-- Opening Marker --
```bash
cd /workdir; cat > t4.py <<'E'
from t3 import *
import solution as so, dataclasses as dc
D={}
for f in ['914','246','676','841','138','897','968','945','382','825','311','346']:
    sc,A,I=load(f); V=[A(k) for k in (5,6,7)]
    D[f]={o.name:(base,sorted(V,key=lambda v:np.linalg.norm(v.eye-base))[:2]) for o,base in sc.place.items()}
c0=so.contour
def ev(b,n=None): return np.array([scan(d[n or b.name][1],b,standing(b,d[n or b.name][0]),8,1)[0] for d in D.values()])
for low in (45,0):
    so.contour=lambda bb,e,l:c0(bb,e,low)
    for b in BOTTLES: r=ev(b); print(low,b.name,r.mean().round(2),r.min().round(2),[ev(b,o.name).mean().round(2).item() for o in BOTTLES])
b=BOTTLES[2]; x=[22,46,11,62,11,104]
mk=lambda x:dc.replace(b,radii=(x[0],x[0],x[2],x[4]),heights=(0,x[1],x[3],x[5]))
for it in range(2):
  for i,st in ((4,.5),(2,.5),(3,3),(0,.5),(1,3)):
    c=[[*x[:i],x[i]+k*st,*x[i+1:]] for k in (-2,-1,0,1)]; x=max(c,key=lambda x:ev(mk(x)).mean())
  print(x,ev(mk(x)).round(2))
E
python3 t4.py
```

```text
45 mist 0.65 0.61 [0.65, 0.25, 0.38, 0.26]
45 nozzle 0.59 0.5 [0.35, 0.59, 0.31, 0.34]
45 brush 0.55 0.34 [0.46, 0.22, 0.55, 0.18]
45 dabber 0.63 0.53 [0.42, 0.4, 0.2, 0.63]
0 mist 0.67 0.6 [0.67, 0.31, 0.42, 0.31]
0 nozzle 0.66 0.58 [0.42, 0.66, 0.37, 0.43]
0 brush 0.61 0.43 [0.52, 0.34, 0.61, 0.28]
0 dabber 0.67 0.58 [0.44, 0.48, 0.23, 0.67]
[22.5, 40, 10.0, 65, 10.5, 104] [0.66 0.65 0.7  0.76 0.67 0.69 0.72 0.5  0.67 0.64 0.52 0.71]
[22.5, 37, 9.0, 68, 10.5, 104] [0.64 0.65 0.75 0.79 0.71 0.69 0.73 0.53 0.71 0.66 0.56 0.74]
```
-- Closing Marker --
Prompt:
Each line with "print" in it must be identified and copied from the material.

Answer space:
    for b in BOTTLES: r=ev(b); print(low,b.name,r.mean().round(2),r.min().round(2),[ev(b,o.name).mean().round(2).item() for o in BOTTLES])
  print(x,ev(mk(x)).round(2))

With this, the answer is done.